- Coat of arms of the Kallergis family
- Approximate reconstruction of the flag of the Kallergis brothers
- Parent family: Phokas family
- Country: Byzantine Empire Republic of Venice Ottoman Empire Russia Greece
- Current region: Crete Ionian Islands Euboea
- Place of origin: Constantinople, Byzantine Empire
- Founded: 13th century
- Founder: Ioannis Phokas
- Connected families: Vendramin family Crespi family Grimani family

= Kallergis =

Greek noble family from Crete

The Kallergis (Καλλέργης) is a Greek aristocratic family which claims descent from Byzantine Emperor Nikephoros II Phokas, and were at one stage the most powerful noble family of Crete.

== Origin ==
According to later tradition, Emperor Alexios II Komnenos sent twelve noble families to Crete, in order to strengthen the ties between the island and Constantinople. The families were credited important land and administrative privileges. Ioannis Phokas was one of those 12 Byzantine rulers.

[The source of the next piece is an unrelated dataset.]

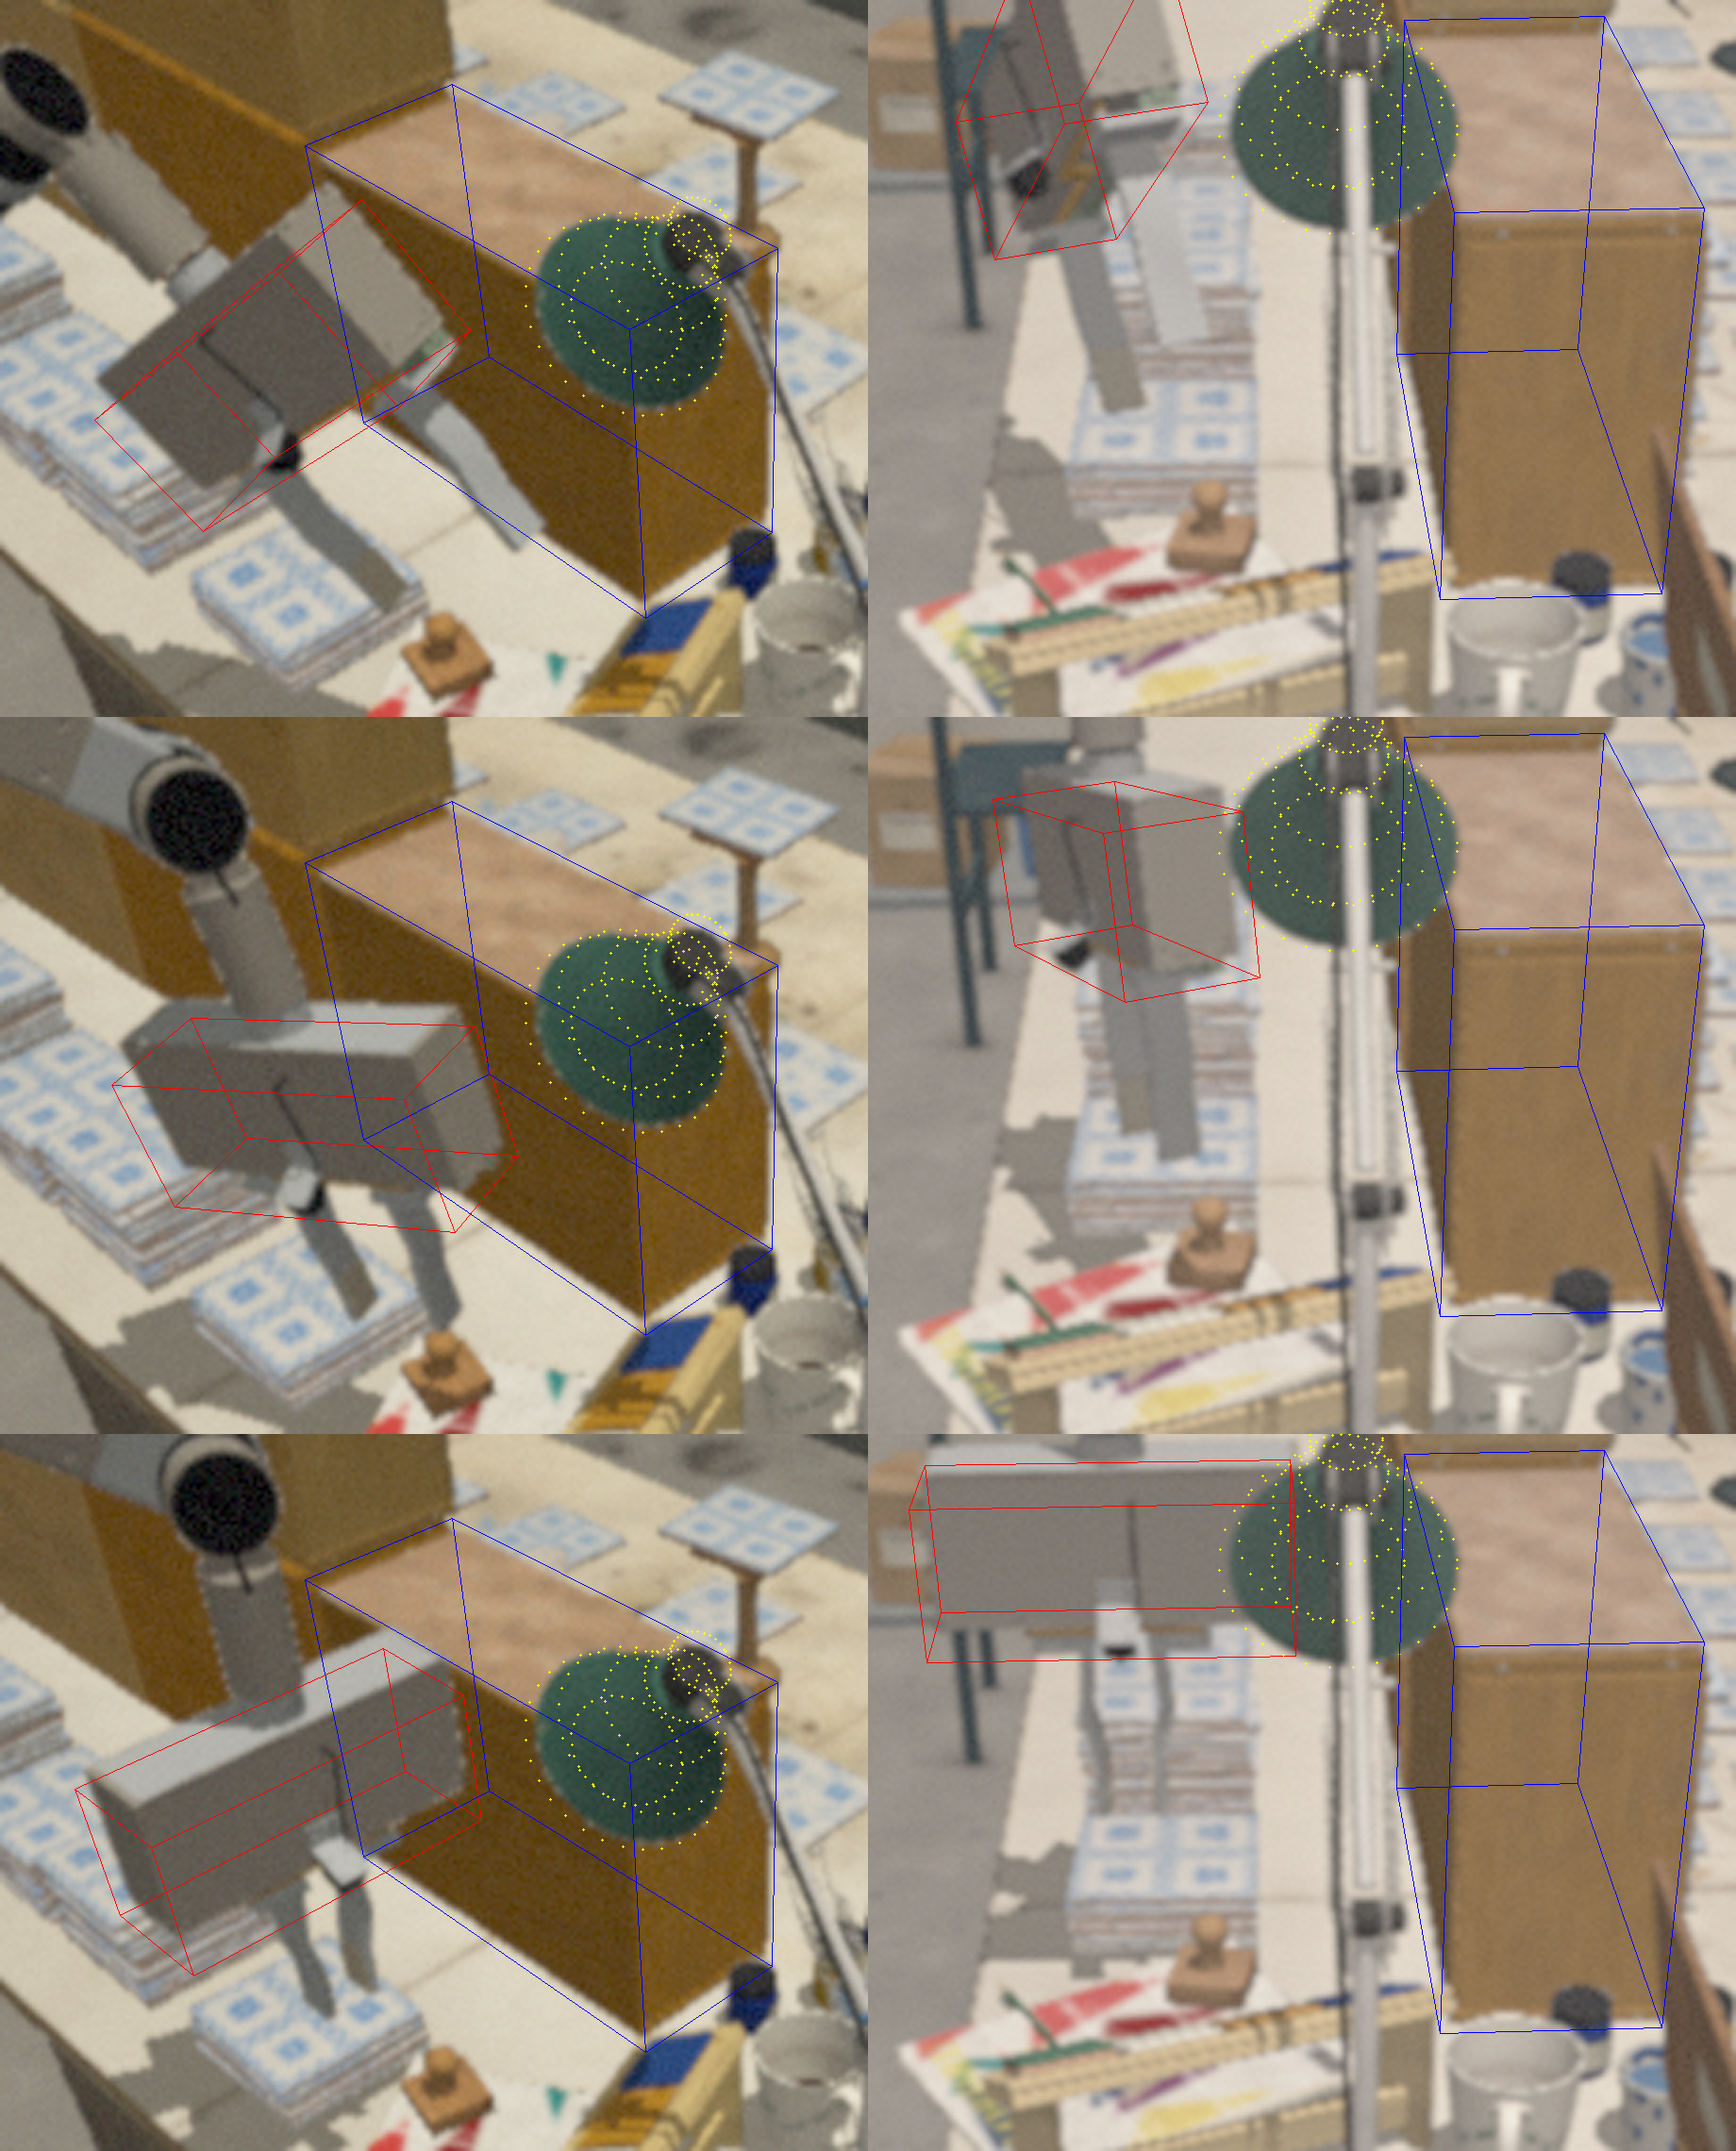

The Phokas name changed to "Kallergis" during the Venetian dominion over Crete, which began in the aftermath of the Fourth Crusade. As Richard von Coudenhove-Kalergi describes in his book An idea conquers the world the Kallergis name is composed of the Greek word kallos (=beauty) and ergon (from ergō="work, task, deed, accomplishment, or purpose") [Greek: Καλλ(ι)έργης > Καλλέργης, known in many versions as Kalergis, Calergis, Kallergi, Callergi, Calergi].

Heraldic ensembles containing the Kallergis family coat of arms (bendy argent and azure) can be found all over the island of Crete, in churches and other monuments. The name reappears many times in the turbulent history of Crete but also of modern Greece.

Their prominent position and privileges survived during the Venetian dominion of Crete as they were part of the "privilegiati" (Greek: Αρχοντορωμαίοι) and sometimes of nobiles Veneti. They served many times the Venetian regime but at the same time defended the welfare of the Cretan people, being involved in several uprisings, most notably the Revolt of Alexios Kallergis in the late 13th century, and Revolt of Saint Titus in 1360s.

During the Venetian dominion and after the Ottoman conquest of the island of Crete (1669 AD) many members of the Kallergis family moved to the Ionian Islands, Euboea, Venice, and Russia. From those immigrations, new branches emerged; such as the Caravia family in the Ionian Islands, the Pikoula or Pikoulianos family in Lakonia, the Bakoyannis family in Agrafa-Eurytania, and others. Also, the Kallergis connected with other European noble families through marriages; such as he Venetian families Vendramin, Crespi, and Grimani. The family is also connected to the Palazzo Vendramin-Calergi, which is found in Venice on the Grand Canal. Victor Callergi bought the famous building on the year 1589 for 36,000 ducats, and now belongs to a Venetian branch of the family which gave its name to it.